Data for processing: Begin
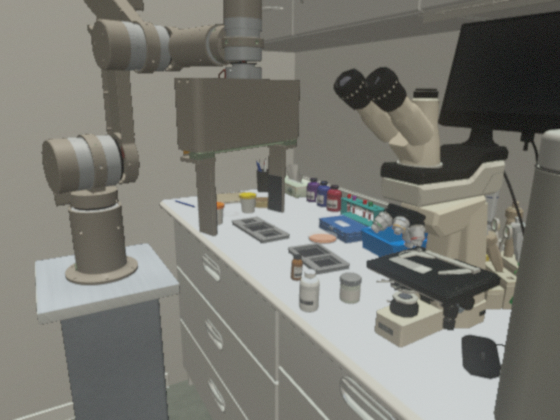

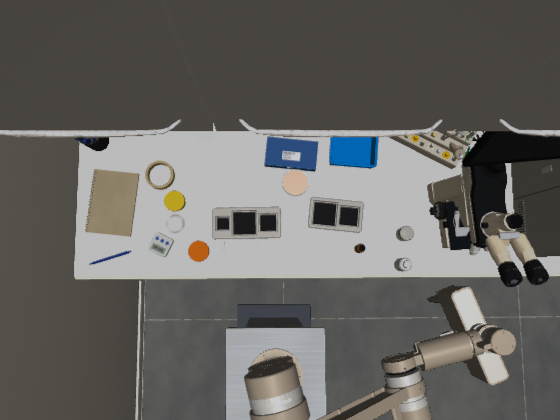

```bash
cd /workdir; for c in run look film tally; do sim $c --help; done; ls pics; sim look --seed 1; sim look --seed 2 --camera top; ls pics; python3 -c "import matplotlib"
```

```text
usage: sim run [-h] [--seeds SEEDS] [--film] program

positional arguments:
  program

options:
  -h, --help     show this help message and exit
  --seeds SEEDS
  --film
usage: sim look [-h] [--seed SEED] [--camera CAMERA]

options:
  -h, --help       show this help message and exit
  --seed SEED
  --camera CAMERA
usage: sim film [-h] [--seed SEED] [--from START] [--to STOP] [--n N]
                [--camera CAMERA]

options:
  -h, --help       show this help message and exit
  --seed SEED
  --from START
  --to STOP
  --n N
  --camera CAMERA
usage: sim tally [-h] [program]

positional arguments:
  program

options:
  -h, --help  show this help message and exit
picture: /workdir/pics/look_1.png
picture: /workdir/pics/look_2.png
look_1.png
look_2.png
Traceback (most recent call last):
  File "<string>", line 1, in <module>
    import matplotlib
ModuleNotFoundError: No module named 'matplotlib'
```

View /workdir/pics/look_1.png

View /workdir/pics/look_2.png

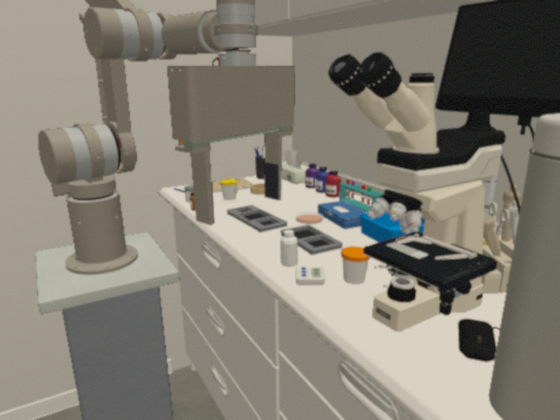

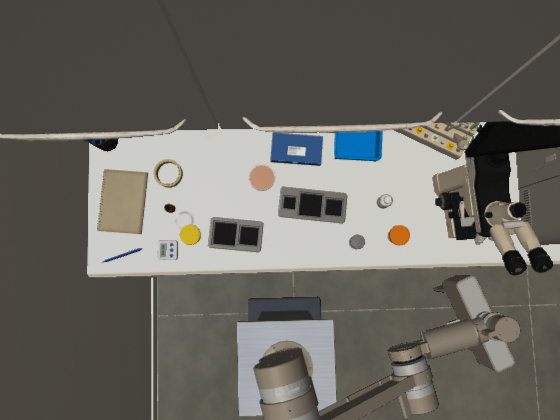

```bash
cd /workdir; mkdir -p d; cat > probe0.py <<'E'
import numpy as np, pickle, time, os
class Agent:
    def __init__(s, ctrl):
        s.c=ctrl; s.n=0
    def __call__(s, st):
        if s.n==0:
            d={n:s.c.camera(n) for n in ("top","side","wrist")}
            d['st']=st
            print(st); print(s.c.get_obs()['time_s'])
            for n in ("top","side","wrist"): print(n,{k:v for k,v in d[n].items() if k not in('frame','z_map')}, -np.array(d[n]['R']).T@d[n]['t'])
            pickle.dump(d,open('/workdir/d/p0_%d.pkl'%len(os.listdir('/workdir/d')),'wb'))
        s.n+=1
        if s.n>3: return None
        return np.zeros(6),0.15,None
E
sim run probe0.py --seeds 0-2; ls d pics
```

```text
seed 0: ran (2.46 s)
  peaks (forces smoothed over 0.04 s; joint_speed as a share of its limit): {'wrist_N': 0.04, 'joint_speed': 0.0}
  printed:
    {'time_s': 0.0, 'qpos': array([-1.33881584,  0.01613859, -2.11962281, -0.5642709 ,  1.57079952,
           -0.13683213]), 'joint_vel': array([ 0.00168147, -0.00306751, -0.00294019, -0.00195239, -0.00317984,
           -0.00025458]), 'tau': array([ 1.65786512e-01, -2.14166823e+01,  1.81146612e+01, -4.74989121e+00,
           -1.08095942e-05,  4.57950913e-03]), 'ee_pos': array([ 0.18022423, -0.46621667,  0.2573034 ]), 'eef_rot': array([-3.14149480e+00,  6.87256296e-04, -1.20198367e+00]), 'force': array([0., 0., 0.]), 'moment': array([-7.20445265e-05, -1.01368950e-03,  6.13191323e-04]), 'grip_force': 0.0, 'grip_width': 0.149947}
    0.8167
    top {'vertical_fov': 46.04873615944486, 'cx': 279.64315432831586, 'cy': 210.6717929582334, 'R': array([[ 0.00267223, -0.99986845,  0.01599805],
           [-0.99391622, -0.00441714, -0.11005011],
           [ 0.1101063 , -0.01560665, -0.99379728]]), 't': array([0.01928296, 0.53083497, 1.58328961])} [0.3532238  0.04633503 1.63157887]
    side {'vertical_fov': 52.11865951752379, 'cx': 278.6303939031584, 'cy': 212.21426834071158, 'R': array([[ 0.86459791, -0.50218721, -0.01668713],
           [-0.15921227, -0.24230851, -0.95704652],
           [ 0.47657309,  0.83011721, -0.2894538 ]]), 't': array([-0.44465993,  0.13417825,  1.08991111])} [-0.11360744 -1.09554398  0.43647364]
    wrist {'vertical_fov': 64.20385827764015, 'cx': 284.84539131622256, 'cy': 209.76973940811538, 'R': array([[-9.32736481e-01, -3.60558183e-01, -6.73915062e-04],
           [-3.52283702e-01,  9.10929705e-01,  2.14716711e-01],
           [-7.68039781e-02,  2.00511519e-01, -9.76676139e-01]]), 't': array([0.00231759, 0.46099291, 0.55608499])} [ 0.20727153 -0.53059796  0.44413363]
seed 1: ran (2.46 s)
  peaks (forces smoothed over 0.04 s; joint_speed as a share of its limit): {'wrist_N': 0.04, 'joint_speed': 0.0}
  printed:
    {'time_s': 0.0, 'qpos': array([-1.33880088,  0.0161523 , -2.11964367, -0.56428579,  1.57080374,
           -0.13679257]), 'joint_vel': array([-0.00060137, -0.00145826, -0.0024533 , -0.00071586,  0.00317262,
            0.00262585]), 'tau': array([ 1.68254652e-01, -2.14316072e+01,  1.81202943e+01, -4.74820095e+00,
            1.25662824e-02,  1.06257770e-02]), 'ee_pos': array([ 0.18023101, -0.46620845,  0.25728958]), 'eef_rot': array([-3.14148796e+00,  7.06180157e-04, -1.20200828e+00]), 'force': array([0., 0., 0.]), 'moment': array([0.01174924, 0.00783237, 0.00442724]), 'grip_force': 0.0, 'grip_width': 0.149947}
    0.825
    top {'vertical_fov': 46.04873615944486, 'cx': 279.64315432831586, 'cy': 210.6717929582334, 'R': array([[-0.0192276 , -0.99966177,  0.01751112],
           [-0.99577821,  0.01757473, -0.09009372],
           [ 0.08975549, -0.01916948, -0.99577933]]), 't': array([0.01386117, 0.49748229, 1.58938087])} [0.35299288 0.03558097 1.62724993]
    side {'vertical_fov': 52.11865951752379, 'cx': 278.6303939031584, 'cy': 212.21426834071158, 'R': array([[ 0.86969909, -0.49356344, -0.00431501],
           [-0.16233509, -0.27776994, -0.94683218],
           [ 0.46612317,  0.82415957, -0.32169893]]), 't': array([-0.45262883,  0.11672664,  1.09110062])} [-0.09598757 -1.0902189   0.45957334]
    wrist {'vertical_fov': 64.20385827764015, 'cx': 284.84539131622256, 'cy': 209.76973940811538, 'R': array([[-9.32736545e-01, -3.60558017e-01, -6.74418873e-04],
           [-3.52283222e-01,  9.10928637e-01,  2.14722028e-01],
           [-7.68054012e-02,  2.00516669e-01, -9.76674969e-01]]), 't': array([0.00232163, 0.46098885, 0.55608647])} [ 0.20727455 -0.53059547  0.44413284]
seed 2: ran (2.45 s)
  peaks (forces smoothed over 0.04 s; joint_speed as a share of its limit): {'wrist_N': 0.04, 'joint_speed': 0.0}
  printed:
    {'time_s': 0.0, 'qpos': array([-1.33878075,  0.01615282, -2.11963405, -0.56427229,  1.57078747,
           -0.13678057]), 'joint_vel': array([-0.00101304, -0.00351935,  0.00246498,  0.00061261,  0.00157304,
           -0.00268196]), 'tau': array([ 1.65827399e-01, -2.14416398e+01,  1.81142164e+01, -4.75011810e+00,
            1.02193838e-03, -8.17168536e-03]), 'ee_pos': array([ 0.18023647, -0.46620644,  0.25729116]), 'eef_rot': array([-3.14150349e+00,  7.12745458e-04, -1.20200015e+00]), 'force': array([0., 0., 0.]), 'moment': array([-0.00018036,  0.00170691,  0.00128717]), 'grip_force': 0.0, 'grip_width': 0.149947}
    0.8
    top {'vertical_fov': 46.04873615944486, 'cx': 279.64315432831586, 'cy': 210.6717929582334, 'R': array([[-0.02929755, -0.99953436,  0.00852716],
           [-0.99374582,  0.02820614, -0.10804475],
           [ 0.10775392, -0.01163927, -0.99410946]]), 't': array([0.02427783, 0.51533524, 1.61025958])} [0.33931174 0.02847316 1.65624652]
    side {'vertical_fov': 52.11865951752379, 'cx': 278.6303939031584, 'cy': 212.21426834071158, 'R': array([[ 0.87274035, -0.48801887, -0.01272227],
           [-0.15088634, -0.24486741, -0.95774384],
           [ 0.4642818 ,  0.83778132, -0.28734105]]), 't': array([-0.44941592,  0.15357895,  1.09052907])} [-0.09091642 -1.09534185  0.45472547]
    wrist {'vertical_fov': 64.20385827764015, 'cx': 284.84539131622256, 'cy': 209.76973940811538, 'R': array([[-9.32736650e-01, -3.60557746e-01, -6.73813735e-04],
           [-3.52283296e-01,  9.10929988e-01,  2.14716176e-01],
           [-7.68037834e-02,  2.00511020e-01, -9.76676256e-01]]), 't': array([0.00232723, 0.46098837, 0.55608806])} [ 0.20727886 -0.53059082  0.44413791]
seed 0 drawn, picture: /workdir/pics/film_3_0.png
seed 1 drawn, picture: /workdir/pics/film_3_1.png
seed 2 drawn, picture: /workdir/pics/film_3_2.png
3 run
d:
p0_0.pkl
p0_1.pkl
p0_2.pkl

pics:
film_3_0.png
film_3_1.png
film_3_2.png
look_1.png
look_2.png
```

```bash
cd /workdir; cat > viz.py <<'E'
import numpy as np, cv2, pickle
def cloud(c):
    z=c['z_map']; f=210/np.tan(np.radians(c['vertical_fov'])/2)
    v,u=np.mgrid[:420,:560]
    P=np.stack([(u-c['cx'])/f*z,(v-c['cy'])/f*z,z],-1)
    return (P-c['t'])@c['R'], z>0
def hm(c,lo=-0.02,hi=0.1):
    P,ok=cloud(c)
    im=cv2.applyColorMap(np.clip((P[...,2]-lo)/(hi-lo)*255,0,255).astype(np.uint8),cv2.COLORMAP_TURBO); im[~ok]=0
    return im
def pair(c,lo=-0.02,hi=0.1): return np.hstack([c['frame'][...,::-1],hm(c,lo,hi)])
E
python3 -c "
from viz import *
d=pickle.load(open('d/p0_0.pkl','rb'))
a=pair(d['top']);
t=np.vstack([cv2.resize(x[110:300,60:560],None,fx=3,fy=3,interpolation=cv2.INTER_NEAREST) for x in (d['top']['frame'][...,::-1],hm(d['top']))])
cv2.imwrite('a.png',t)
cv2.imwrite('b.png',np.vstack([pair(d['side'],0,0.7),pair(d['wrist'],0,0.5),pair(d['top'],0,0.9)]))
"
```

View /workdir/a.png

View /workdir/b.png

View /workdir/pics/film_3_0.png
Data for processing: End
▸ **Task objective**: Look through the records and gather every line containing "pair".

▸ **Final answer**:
def pair(c,lo=-0.02,hi=0.1): return np.hstack([c['frame'][...,::-1],hm(c,lo,hi)])
a=pair(d['top']);
cv2.imwrite('b.png',np.vstack([pair(d['side'],0,0.7),pair(d['wrist'],0,0.5),pair(d['top'],0,0.9)]))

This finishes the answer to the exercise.